I was looking at my 3-year-old daughter the other day, a thought suddenly hit me. I mumbled to myself in amazement “We made it through the baby years!”. A little back story, I had my last baby when I was 36, much older than when I had my first. The doctors joking referred to this pregnancy as a “geriatric pregnancy”, which did make me smile a bit. It was a bit harder, but God blessed us with a healthy baby girl! A baby girl who refused to sleep more than 3 hours at a time! I remember being so exhausted! There were days when I didn’t know how I would ever make it through those 8 hours at work. (I am sure my husband felt the same way) Not only were we drained from lack of sleep, we were pulled in many directions between the other kid’s extracurricular activities and school, stretched so very thin that I don’t believe we could’ve stretched any further. In the moment, that time in life, I was convinced that I would never sleep again, that life would always be this exhausting. But now, 3 years later, I look at our little girl as she plays quietly by her doll house and think, “We made it through! And we survived!!”.
You see, in the moment, I really didn’t know how I was going to make through. In the midst of these challenging periods of life, it is so easy to get caught up in the “now”. Our perception of the future is skewed based upon the frustration, or exhaustion, or maybe even hopelessness we are feeling in that moment. When we are in the smooth moments of life, the happy moments, it is easy to look at the future and see the hope that God has planned for us. But, when we hit a dark moment, it can be so challenging to find even a bit of light. It is easy to lose sight of that bigger plan, to forget that God is in control. We get caught in the moment of darkness and we struggle, we take it from God, and we try to fight the battle alone. We are so focused on the darkness of that moment, that we forget the hope and promises that lie before us. In Roman’s 15 Paul talks about how critical it is that we help one another, and we let God help us. Romans 15 verse 13 says:
“I pray that God, the source of hope, will fill you completely with joy and peace because you trust in him. Then you will overflow with confident hope through the power of the Holy Spirit”
Confident Hope! What a spectacular thought! Especially when we are facing the hard moments. But that “confident hope” comes because of our trust in Him, this in itself is the struggle. We must lay it down, we must trust. When we do this, when we give it to Him, we can be assured of that confident hope for our future. We can be assured that this moment will not last forever, that whatever is troubling us will be replaced with “joy and peace”, eventually. The key word for me in that scripture is “peace”. I think in the moment, when we are beat down, when we are so far from peace, it is important understand that the chaos that churns uncontrollably within us can be replaced with peace if we just allow our trust in God to take control of the situation, the moment. Easier said than done! It is one of those things that takes practice, lots of practice. But once we begin to see the peace and joy, the confident hope that comes when we let God have control, it becomes a bit easier. Easier and easier every time.

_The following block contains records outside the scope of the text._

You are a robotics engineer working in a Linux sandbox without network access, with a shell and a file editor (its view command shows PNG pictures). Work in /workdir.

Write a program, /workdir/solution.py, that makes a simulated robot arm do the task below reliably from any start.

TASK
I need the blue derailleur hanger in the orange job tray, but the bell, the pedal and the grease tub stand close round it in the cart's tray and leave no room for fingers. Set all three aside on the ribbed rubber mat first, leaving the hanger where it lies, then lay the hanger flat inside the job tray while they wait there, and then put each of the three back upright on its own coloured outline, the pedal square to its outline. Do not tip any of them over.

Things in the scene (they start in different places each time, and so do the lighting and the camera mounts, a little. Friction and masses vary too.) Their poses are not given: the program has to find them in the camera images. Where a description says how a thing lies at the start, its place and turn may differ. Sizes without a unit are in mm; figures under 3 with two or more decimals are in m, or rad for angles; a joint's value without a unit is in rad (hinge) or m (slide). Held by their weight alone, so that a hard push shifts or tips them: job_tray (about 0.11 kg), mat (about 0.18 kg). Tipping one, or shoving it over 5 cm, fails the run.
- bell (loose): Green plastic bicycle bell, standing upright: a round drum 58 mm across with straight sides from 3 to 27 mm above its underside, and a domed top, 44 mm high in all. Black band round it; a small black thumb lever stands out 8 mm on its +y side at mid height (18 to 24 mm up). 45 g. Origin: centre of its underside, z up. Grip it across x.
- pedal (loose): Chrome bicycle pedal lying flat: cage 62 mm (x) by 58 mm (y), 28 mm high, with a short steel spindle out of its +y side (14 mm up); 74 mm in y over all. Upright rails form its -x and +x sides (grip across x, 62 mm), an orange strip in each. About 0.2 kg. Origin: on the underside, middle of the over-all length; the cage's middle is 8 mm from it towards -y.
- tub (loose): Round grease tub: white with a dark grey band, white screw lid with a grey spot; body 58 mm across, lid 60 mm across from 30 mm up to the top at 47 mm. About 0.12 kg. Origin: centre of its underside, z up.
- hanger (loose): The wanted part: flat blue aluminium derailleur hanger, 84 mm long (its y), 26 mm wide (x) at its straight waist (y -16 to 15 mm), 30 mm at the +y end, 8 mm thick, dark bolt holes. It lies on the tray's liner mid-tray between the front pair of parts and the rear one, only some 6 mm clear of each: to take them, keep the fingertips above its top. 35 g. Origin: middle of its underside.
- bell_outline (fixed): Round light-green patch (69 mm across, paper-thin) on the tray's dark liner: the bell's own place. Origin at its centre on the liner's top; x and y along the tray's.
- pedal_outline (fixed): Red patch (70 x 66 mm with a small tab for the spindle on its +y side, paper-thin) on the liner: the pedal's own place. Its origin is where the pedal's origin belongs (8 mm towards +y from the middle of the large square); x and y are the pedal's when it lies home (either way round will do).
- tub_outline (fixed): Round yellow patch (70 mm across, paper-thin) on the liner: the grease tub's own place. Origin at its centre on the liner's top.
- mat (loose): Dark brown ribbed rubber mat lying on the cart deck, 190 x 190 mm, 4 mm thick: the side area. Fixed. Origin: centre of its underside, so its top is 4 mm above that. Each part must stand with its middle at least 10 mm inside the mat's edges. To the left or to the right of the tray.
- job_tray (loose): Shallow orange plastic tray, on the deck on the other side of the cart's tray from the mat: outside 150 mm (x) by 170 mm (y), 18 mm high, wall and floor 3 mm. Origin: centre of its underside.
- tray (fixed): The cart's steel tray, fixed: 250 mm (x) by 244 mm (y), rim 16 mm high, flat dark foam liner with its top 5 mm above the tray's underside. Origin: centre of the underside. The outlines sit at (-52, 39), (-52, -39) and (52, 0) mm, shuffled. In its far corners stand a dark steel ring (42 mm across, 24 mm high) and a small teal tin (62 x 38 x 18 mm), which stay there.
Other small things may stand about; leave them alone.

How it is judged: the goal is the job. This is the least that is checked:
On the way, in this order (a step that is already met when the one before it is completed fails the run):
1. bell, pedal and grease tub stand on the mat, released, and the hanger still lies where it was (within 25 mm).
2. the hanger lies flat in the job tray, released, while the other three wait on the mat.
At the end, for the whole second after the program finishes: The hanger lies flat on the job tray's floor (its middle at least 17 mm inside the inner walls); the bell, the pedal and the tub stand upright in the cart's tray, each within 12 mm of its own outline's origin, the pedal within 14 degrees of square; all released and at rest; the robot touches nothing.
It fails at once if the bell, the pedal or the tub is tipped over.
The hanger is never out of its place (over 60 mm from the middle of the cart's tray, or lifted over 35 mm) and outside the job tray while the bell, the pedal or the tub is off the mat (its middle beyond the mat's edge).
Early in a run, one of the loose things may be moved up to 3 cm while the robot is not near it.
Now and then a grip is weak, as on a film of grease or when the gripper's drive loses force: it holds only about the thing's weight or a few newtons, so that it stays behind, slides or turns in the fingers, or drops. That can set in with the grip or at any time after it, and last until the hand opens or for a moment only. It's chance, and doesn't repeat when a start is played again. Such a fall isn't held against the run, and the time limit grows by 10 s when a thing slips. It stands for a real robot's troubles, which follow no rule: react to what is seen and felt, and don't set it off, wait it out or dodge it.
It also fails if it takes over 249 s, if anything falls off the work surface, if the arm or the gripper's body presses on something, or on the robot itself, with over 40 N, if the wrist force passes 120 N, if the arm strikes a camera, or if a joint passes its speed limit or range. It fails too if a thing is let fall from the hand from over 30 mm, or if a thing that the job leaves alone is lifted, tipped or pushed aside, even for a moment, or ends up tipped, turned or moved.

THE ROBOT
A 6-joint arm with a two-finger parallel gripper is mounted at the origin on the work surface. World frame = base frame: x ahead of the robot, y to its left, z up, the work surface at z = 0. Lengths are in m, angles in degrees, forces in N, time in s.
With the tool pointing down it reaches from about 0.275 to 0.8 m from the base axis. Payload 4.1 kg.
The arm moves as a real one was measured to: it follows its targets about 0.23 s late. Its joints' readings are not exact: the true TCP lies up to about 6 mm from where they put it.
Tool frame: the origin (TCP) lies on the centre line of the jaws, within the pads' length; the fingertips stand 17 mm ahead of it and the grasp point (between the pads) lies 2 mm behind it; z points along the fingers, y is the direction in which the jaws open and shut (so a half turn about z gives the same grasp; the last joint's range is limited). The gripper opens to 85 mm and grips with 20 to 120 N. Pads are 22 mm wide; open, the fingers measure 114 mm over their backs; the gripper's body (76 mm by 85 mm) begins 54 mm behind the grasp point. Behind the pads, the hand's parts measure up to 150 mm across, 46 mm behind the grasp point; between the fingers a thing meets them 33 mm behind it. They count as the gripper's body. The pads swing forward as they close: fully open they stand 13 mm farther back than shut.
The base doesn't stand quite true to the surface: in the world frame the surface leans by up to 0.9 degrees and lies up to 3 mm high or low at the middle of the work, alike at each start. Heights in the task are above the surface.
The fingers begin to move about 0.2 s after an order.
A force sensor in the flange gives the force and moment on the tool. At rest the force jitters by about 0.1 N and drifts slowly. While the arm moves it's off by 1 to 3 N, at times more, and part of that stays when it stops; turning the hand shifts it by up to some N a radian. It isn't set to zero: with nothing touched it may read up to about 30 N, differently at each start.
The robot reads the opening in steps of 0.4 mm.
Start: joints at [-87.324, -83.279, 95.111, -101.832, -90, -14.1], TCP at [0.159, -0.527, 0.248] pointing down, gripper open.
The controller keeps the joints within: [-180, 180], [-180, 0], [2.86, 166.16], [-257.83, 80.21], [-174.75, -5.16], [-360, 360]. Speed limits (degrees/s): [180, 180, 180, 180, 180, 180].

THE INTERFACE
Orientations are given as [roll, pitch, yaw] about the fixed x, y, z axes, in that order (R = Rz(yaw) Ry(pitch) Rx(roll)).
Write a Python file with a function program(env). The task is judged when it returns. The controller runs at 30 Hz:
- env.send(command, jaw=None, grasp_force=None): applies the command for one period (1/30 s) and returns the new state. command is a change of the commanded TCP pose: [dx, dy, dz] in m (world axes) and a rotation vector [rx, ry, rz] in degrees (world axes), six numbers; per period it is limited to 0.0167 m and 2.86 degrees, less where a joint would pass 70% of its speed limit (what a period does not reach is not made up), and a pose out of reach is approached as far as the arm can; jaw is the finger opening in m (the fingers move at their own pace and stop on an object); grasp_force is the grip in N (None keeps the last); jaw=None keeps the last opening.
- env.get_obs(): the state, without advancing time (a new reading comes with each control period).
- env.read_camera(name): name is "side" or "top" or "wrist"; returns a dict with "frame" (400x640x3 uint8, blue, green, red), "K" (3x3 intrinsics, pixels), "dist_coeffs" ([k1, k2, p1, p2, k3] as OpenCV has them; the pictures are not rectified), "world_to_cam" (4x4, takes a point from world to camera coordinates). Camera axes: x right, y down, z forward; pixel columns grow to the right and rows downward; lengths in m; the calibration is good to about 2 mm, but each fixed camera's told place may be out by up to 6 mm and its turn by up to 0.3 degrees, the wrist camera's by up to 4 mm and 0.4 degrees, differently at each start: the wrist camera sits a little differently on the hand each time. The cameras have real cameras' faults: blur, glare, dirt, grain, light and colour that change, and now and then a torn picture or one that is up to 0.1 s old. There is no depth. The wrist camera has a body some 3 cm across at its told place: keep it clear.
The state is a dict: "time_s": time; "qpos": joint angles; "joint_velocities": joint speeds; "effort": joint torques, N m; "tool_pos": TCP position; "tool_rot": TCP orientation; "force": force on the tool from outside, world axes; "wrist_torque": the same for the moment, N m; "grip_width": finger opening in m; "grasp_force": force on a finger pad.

I have had many moments, moments when I didn’t know how I would make it through. In my younger years, many of these moments happened when my faith was wavering, my level of trust was not nearly as strong as it is today, that made the hard moments even harder. Time has taught me that the challenging moments pass, sometimes quickly and other times these moments drag on and on. Even when we are able to put it in God’s hands, we still may feel like the moment is never going to pass. That year of a restless baby felt like 10, but when I look back now I know that there was a greater purpose, if only to teach me a bit of patience. Or maybe to help me embrace the cuddles in the wee hours of the morning, the cuddles I would never get again. A purpose. Really, this moment on earth is just that, it is a moment in the ultimate, eternal plan God has set before us, He has promised to us. An eternity of joy and peace, an eternity of marvelous moments!
Bible Gateway passage: Romans 15:13 - New International Version. (n.d.). Retrieved July 28, 2017, from 15:13
I'm learning (finally) to live in the moment I have right now, but looking forward more and more to the "eternity of marvelous moments" He has for us.
This is a wonderful blog, Nancy! I love Romans 15:13 for it is a beautiful reminder that God is indeed the source of hope itself and therefore, even in the midst of the struggle, we can be overflowing with the joy of the Lord.